Xi Jinping has made his first visit to Tibet as Chinese president, affirming Beijing’s control over a region where its military build-up and ethnic-assimilation polices have drawn international criticism.

Xi arrived in the regional capital Lhasa on Thursday, the official Xinhua News Agency said on social media. He inspected the operations of the Sichuan-Tibet railway during his visit, China Central Television said.

State media showed Xi being greeted by enthusiastic Tibetans and visiting a monastery. He was also shown riding a train with Liu He, China’s economic tsar, and Zhang Youxia, vice-chair of the Central Military Commission.

Robert Barnett, a British academic who has written about Tibet, posted videos showing the Chinese leader speaking to locals.

“All regions and people of all ethnicities in Tibet will march towards a happy life in future,” Xi says in one video. “I am full of confidence as you all are. Lastly, I will not delay your dancing. Let me say this: I wish everyone a happy life and good health.”

“Tashi Delek,” he adds, using a Tibetan phrase wishing good fortune.

China earlier this year marked the 70th anniversary of its assertion of sovereignty over Tibet. That was part of a broader effort by Mao Zedong’s communists to consolidate control over territory historically claimed by China before decades of colonialism, war and internal strife.

Riots erupted in Lhasa in 2008 over allegations of religious oppression, leaving at least a dozen people dead. A spate of self-immolations by ethnic Tibetans followed a few years later.

The region is at the centre of border tensions with India. Both sides have reorganised troops to the area after the deadliest fighting in decades last year.

Earlier this month, Indian foreign minister Subrahmanyam Jaishankar and his Chinese counterpart Wang Yi agreed to continue talks about the border standoff. Those talks came after India redirected at least 50,000 more troops  to the border. India had about 200,000 troops focused on the border at the time, according to two people familiar with the matter.

China has been criticised for its policies in Tibet, which has been subject to intense social, security and religious controls, much like its northern neighbour Xinjiang. In May, Wu Yingjie, the Communist Party chief of mostly Buddhist Tibet, lauded the progress Beijing has made developing the region, saying that “religion has been increasingly compatible with a socialist society”.

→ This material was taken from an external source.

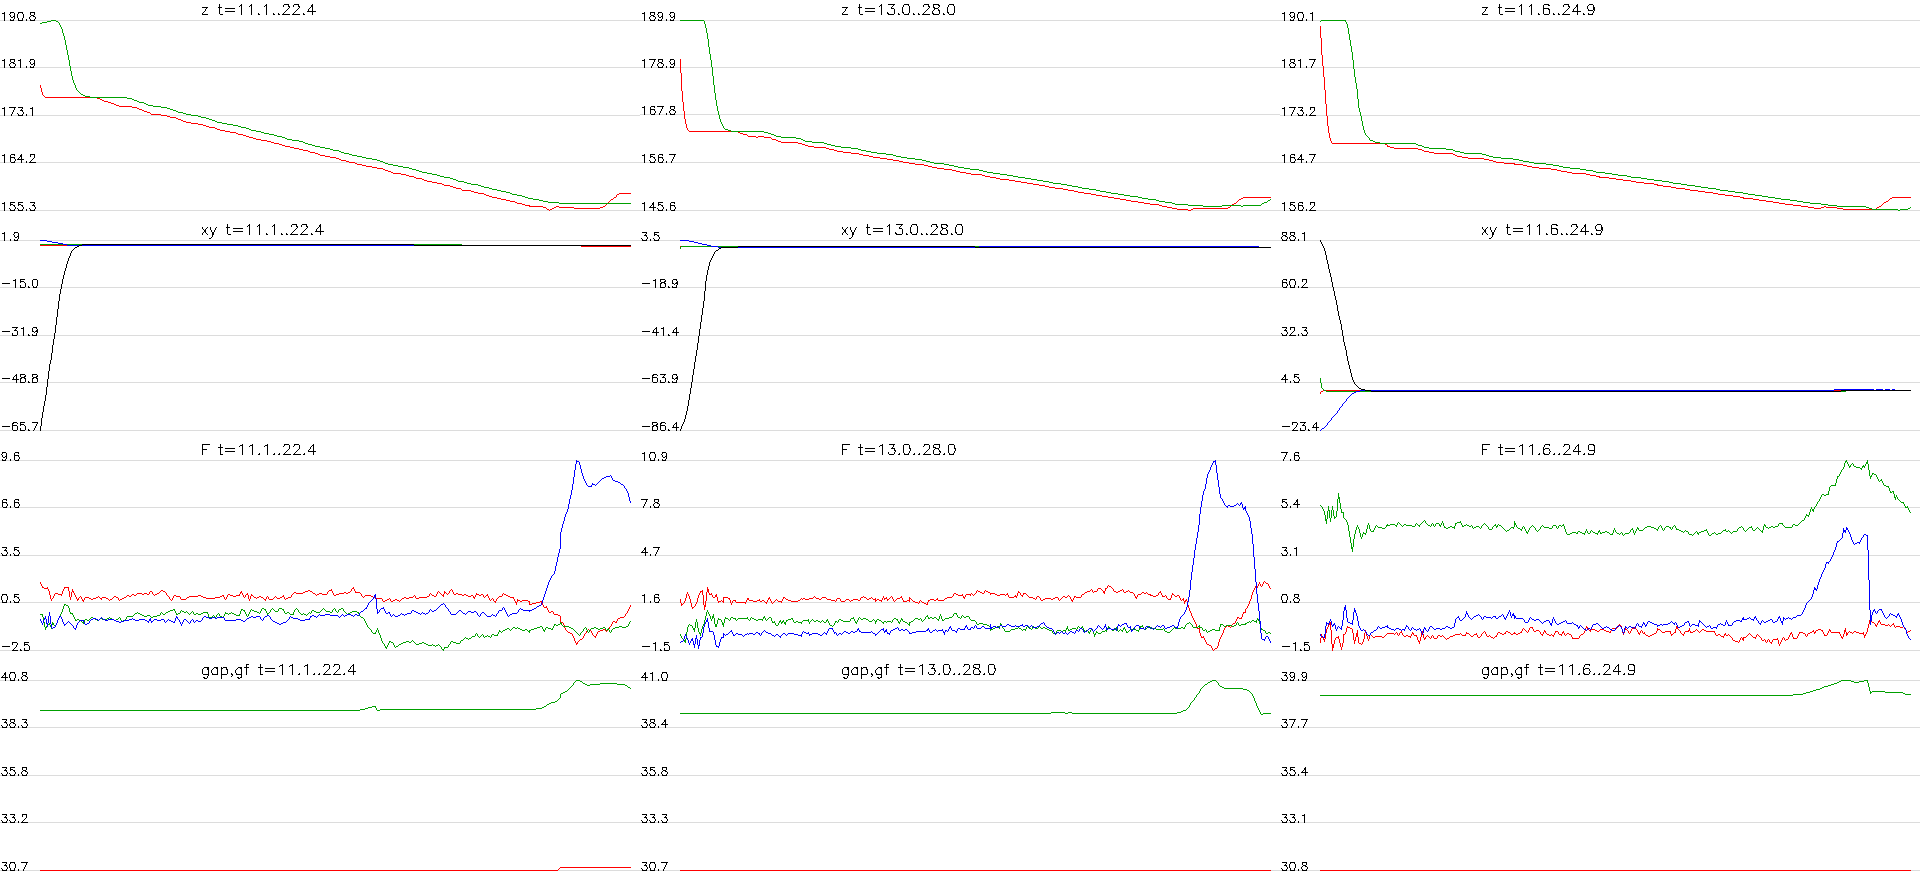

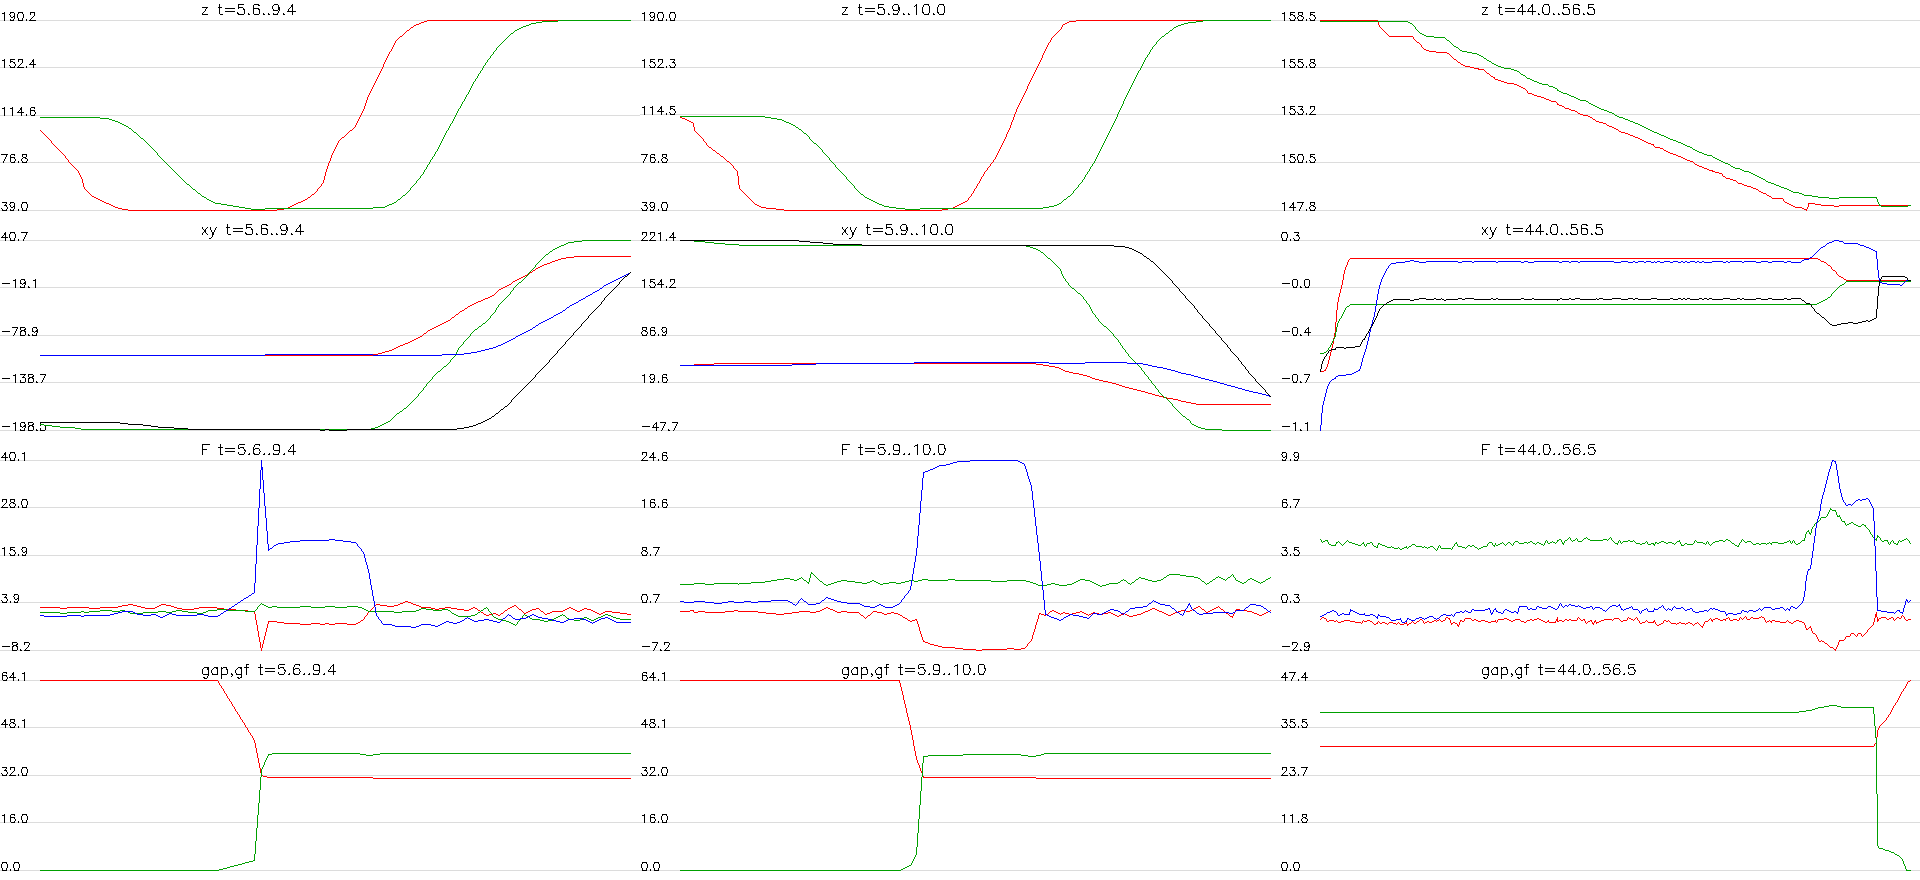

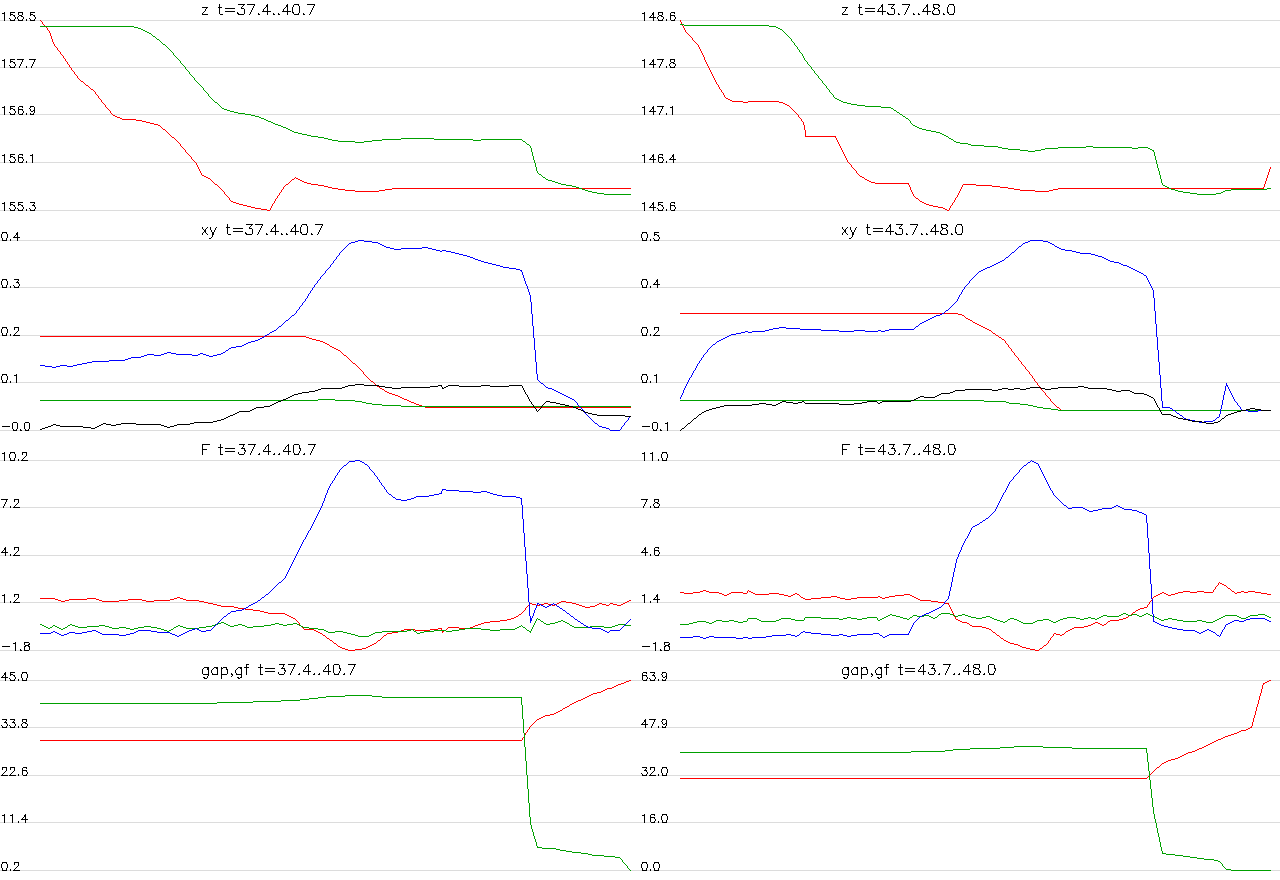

Xi told officials at a meeting on Tibet issues in August last year to “actively guide Tibetan Buddhism to adapt to socialist society, and promote the Sinofication of Tibetan Buddhism.”

“To govern a country, it’s necessary to govern the border,” Xi said at the symposium, where the party discussed policies for developing the region. “To govern the border, it’s required to stabilise Tibet first.”

Xi’s visit comes about two weeks after Tenzin Gyatso, the 14th Dalai Lama, turned 86. The choice of successor to the spiritual leader of Tibetans, who now lives in exile in India, is shaping up to be a struggle between India and the US on one hand and China on the other.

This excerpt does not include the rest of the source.